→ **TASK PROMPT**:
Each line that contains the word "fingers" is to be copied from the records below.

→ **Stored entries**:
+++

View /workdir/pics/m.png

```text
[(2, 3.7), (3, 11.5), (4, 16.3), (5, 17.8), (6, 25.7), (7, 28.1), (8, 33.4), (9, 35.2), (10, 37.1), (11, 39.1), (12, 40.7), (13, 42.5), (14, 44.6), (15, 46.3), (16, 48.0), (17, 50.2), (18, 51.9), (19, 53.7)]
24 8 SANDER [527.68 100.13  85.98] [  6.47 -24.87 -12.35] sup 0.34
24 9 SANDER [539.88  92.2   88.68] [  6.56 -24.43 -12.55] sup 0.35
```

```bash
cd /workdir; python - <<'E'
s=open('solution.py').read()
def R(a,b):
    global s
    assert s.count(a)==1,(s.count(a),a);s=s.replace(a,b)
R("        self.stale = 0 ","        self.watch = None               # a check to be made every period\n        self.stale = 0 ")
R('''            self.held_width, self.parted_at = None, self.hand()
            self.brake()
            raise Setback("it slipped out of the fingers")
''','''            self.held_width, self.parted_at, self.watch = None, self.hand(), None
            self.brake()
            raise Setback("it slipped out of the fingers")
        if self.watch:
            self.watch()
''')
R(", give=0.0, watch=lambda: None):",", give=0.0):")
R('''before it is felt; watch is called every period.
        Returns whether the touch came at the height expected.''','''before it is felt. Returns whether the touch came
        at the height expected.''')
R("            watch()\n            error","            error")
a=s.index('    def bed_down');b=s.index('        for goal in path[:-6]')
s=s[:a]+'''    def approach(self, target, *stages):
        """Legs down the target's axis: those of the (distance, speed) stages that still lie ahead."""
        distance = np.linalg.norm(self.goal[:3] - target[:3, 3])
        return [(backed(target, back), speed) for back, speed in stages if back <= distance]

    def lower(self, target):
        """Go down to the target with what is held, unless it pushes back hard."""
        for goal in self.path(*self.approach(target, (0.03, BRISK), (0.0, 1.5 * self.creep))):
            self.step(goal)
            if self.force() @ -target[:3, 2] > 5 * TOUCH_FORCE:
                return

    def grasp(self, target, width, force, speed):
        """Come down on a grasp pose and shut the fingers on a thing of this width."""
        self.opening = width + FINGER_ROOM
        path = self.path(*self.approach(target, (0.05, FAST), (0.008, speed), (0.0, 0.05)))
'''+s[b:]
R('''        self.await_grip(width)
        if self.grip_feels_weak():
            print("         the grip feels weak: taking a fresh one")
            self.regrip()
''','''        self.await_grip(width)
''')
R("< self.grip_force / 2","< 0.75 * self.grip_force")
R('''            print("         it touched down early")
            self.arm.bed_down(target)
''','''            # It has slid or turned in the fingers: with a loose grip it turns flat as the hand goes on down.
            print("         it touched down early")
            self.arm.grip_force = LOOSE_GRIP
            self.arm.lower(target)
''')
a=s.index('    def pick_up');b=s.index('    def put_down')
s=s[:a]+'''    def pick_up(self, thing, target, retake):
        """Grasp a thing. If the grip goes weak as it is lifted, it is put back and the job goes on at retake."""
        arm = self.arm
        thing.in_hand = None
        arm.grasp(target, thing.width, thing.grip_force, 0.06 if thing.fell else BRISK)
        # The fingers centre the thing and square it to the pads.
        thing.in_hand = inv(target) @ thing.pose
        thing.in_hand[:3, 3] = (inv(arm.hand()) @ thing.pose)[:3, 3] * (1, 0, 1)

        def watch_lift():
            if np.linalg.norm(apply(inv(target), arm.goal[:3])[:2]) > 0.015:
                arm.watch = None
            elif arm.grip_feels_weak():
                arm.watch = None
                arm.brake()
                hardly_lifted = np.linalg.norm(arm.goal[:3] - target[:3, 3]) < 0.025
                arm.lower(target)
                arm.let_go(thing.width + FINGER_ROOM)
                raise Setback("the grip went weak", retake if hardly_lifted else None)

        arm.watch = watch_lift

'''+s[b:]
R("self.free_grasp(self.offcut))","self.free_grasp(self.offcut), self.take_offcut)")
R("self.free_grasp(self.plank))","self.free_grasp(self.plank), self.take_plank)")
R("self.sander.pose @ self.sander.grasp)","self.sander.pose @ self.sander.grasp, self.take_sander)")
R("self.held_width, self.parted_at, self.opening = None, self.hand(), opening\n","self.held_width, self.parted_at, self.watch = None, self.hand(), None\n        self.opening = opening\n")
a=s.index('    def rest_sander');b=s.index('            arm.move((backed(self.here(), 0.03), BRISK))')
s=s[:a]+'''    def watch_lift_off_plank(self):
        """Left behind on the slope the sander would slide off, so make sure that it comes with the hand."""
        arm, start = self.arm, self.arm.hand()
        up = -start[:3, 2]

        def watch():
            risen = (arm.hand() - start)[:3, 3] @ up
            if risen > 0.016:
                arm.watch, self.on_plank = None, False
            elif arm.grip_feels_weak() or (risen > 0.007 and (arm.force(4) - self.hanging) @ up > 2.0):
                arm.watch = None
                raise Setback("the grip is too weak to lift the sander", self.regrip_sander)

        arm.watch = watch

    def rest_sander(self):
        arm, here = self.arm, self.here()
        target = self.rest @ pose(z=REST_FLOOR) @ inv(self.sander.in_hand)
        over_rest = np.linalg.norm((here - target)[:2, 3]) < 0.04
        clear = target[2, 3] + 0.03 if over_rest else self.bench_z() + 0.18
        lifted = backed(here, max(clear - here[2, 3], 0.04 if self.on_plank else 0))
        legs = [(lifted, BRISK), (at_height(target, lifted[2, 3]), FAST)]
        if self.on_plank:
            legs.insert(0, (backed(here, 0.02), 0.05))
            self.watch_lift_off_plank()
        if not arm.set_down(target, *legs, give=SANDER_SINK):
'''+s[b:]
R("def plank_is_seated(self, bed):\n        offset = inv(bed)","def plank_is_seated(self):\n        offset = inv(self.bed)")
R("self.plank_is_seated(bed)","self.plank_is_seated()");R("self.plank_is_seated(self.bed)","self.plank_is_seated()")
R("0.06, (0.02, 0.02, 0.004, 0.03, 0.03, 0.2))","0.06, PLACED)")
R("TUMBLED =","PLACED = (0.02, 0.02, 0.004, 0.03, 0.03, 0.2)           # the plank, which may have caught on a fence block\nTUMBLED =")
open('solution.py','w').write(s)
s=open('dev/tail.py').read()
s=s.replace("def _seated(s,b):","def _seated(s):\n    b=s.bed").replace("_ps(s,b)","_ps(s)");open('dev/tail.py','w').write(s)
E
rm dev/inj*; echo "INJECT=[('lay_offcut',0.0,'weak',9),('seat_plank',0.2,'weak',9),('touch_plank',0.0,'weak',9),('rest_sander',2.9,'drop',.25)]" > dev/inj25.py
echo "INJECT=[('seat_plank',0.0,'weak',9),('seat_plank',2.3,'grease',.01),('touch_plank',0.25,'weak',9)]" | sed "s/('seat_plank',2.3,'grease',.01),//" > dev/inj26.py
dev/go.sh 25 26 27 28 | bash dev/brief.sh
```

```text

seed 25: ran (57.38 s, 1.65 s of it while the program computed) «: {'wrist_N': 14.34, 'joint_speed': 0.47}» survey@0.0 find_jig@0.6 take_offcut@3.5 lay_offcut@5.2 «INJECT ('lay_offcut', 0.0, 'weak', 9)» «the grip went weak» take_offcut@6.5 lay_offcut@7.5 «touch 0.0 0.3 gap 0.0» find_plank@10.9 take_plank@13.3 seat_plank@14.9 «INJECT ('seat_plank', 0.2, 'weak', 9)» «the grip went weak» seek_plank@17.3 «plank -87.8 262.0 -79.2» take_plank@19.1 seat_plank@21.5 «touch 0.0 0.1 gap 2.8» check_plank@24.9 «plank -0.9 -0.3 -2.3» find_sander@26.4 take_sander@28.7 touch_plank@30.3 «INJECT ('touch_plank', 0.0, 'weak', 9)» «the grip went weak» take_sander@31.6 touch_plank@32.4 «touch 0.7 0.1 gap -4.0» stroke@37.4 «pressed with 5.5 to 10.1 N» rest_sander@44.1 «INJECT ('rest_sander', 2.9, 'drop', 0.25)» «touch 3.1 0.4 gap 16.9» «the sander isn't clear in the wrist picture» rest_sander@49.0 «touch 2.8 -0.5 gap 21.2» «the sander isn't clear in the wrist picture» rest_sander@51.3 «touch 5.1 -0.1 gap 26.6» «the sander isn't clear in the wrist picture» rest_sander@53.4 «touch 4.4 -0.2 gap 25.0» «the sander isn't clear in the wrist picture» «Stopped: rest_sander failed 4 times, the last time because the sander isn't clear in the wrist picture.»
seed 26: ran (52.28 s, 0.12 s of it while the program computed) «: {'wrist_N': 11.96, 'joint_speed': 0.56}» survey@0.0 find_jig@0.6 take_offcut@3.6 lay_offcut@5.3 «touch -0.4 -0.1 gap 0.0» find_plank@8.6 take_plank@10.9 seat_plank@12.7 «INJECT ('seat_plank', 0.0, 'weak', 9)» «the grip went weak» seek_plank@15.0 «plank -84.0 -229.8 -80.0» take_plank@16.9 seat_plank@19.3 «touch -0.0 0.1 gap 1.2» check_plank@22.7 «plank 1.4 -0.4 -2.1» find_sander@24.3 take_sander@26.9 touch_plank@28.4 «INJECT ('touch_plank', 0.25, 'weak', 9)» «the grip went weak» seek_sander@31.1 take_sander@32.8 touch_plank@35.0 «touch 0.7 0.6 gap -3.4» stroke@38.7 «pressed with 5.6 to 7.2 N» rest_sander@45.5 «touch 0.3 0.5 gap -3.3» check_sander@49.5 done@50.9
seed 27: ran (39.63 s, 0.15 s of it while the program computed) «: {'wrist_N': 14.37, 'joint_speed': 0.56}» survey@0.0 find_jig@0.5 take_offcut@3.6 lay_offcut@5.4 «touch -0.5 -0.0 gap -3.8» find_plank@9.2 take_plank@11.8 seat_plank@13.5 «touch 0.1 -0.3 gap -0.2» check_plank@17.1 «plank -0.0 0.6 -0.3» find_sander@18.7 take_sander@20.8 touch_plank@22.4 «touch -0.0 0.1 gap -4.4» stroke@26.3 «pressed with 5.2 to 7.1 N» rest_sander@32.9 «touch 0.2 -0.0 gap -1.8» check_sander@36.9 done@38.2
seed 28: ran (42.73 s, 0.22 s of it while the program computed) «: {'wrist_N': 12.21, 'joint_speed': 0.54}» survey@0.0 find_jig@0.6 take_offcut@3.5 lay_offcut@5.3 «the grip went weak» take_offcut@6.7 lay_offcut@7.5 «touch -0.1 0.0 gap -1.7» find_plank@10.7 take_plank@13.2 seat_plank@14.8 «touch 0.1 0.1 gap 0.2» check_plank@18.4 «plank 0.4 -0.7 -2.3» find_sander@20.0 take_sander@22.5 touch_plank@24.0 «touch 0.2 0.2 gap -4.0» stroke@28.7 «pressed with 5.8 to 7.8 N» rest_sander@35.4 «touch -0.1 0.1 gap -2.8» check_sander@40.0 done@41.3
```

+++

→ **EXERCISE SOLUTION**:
            raise Setback("it slipped out of the fingers")
            raise Setback("it slipped out of the fingers")
        """Come down on a grasp pose and shut the fingers on a thing of this width."""
''','''            # It has slid or turned in the fingers: with a loose grip it turns flat as the hand goes on down.
        # The fingers centre the thing and square it to the pads.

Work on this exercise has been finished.